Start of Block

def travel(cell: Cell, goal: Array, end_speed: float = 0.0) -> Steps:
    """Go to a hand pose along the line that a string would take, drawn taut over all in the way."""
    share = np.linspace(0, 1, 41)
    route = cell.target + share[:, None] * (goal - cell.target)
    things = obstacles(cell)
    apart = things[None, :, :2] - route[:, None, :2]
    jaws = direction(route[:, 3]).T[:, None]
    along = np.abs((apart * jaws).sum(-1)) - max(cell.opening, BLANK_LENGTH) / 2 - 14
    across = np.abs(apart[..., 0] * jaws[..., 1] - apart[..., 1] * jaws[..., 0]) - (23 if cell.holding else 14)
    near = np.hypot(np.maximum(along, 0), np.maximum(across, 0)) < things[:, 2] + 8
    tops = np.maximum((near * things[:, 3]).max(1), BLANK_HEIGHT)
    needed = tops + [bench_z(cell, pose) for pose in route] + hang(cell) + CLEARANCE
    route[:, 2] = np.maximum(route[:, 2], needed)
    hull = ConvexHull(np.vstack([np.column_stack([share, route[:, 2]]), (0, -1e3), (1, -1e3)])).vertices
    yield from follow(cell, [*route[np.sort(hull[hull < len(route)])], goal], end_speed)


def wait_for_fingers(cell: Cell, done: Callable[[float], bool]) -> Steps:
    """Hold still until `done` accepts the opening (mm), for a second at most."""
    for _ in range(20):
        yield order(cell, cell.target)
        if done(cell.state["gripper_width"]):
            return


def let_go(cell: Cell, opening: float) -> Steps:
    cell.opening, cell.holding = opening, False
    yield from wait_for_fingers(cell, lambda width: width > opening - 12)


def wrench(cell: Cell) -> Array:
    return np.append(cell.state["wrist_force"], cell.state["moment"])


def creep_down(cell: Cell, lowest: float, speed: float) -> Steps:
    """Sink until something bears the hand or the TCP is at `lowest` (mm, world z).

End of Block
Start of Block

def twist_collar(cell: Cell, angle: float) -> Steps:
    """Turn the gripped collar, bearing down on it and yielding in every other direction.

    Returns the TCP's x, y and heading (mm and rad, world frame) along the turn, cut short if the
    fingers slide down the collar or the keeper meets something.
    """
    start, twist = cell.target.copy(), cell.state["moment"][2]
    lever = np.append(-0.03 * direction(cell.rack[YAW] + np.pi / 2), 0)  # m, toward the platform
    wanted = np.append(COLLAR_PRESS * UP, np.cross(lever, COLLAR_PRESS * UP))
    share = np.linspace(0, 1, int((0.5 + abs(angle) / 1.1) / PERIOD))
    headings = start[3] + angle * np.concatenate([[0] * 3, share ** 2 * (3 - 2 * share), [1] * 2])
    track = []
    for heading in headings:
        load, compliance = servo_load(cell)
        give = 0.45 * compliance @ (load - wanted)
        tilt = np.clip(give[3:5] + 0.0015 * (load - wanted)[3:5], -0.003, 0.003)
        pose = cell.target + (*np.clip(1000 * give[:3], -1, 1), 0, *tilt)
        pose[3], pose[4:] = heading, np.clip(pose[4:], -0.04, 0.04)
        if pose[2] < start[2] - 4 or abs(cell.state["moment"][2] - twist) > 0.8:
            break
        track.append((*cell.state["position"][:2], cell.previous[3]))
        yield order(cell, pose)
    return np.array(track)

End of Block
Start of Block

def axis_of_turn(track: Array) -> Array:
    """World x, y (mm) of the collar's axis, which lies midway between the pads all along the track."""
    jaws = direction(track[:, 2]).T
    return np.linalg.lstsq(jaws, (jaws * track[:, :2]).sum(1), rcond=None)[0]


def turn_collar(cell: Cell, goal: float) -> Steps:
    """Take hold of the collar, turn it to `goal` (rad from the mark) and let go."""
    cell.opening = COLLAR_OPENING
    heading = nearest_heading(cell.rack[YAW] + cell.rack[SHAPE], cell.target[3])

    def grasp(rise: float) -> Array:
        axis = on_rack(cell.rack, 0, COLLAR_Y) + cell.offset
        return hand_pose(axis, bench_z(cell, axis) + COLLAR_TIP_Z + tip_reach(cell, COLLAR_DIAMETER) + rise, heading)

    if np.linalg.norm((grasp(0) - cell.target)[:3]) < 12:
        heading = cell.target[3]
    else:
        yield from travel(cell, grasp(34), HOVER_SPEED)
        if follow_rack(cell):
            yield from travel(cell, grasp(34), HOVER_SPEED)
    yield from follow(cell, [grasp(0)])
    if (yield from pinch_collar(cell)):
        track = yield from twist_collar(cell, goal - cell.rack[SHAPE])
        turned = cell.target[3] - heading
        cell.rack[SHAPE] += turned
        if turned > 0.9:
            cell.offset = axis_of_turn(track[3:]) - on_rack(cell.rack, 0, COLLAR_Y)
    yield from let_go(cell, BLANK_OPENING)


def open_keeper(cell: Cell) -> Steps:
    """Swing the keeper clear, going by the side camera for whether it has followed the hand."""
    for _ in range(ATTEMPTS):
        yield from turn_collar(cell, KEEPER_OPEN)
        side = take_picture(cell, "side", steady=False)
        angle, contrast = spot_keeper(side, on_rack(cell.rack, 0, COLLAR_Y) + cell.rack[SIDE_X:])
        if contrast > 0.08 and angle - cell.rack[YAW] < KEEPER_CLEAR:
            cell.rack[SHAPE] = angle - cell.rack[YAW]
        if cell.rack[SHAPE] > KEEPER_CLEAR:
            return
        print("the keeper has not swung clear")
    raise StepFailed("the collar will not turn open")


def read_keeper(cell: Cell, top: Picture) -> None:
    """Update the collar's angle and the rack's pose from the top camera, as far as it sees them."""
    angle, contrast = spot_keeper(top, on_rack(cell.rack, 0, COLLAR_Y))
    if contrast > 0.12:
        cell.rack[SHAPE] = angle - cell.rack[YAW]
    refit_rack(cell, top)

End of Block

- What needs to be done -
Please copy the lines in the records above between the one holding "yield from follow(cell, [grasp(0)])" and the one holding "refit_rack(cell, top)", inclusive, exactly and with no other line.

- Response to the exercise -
    yield from follow(cell, [grasp(0)])
    if (yield from pinch_collar(cell)):
        track = yield from twist_collar(cell, goal - cell.rack[SHAPE])
        turned = cell.target[3] - heading
        cell.rack[SHAPE] += turned
        if turned > 0.9:
            cell.offset = axis_of_turn(track[3:]) - on_rack(cell.rack, 0, COLLAR_Y)
    yield from let_go(cell, BLANK_OPENING)


def open_keeper(cell: Cell) -> Steps:
    """Swing the keeper clear, going by the side camera for whether it has followed the hand."""
    for _ in range(ATTEMPTS):
        yield from turn_collar(cell, KEEPER_OPEN)
        side = take_picture(cell, "side", steady=False)
        angle, contrast = spot_keeper(side, on_rack(cell.rack, 0, COLLAR_Y) + cell.rack[SIDE_X:])
        if contrast > 0.08 and angle - cell.rack[YAW] < KEEPER_CLEAR:
            cell.rack[SHAPE] = angle - cell.rack[YAW]
        if cell.rack[SHAPE] > KEEPER_CLEAR:
            return
        print("the keeper has not swung clear")
    raise StepFailed("the collar will not turn open")


def read_keeper(cell: Cell, top: Picture) -> None:
    """Update the collar's angle and the rack's pose from the top camera, as far as it sees them."""
    angle, contrast = spot_keeper(top, on_rack(cell.rack, 0, COLLAR_Y))
    if contrast > 0.12:
        cell.rack[SHAPE] = angle - cell.rack[YAW]
    refit_rack(cell, top)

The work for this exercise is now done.